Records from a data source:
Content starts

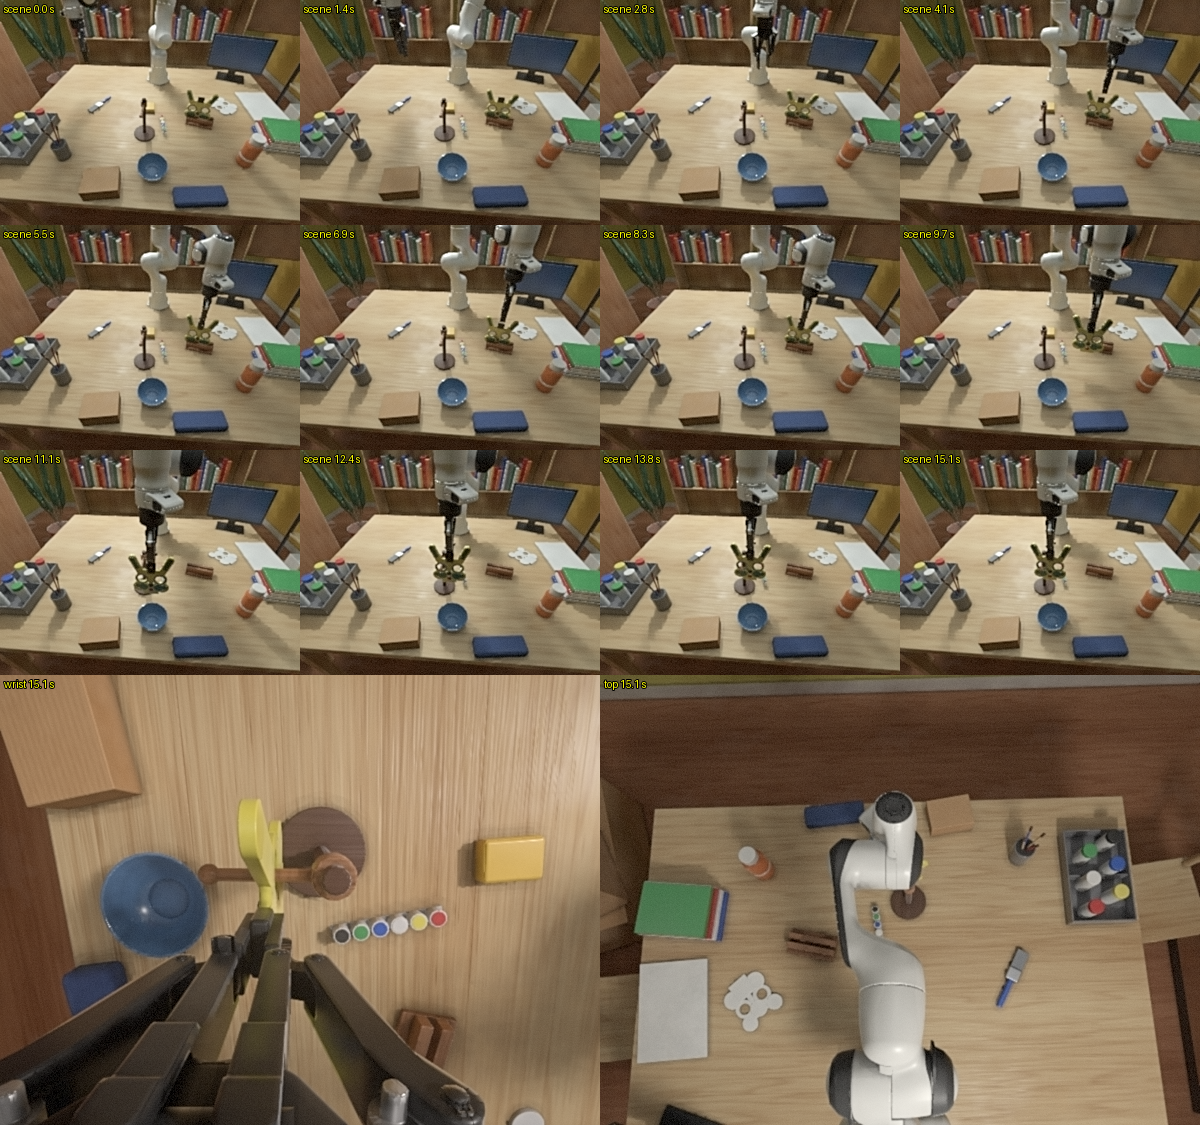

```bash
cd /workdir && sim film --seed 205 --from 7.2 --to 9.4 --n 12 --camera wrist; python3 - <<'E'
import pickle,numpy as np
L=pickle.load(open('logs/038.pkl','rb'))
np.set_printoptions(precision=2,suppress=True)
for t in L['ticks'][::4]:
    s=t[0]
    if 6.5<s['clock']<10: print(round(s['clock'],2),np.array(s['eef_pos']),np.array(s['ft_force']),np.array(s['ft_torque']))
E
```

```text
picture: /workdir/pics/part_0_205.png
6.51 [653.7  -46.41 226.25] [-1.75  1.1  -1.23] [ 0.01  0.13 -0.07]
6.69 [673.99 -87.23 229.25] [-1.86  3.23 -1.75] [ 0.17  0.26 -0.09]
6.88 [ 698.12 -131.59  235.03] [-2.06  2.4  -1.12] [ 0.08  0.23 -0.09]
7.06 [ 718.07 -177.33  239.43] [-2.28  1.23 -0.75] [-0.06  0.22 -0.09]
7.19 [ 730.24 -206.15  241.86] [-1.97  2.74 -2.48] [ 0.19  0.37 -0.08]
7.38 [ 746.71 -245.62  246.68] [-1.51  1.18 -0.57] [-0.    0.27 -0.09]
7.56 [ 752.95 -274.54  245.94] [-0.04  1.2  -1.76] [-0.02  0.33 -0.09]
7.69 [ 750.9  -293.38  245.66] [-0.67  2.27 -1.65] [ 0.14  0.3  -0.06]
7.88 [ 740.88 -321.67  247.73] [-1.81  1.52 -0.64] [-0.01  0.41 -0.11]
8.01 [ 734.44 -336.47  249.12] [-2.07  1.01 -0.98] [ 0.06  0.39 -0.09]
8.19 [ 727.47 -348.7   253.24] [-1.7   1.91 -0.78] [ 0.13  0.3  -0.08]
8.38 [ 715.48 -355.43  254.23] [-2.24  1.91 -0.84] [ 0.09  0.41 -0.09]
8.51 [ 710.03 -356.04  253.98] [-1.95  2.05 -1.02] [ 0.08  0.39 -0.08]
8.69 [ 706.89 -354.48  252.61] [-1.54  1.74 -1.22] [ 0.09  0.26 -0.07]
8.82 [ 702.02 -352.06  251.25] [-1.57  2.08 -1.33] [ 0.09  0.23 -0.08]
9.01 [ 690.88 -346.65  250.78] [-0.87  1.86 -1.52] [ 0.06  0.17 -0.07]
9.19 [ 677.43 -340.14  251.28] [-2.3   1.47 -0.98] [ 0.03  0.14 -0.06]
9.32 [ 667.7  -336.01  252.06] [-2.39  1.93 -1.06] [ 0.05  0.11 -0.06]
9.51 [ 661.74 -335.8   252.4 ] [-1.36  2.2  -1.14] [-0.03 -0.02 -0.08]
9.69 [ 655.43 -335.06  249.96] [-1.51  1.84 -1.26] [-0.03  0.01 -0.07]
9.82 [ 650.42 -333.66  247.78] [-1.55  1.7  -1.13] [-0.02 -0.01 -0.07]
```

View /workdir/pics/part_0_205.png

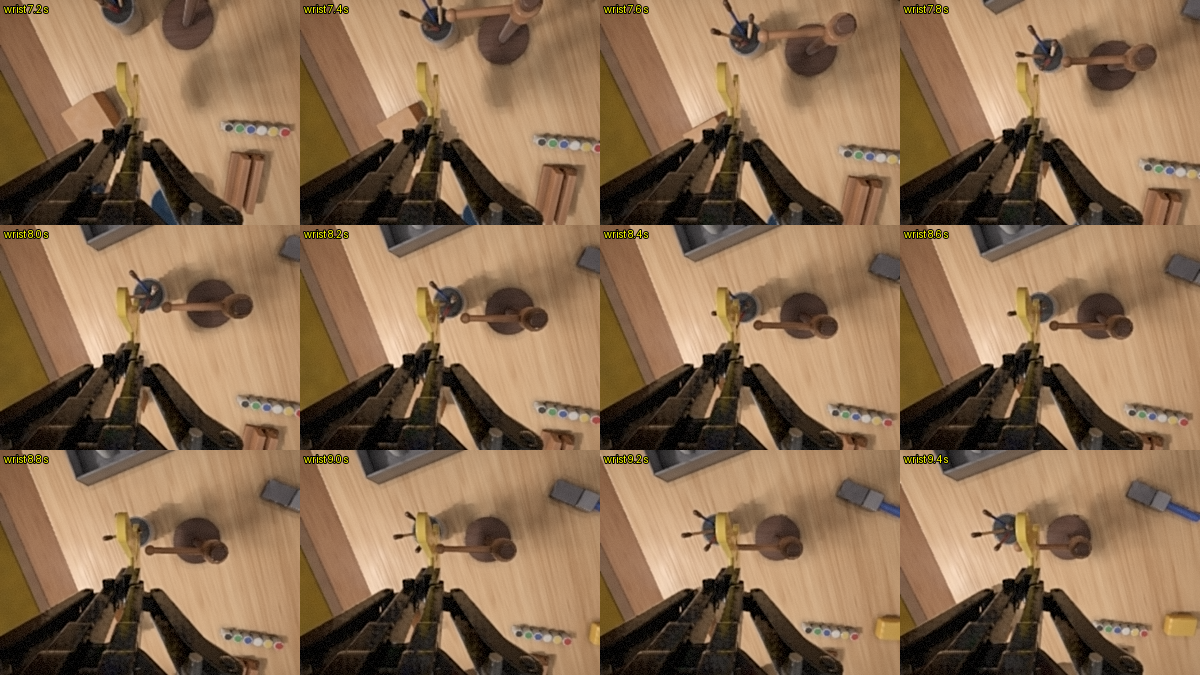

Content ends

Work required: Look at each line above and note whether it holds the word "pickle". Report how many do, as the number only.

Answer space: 2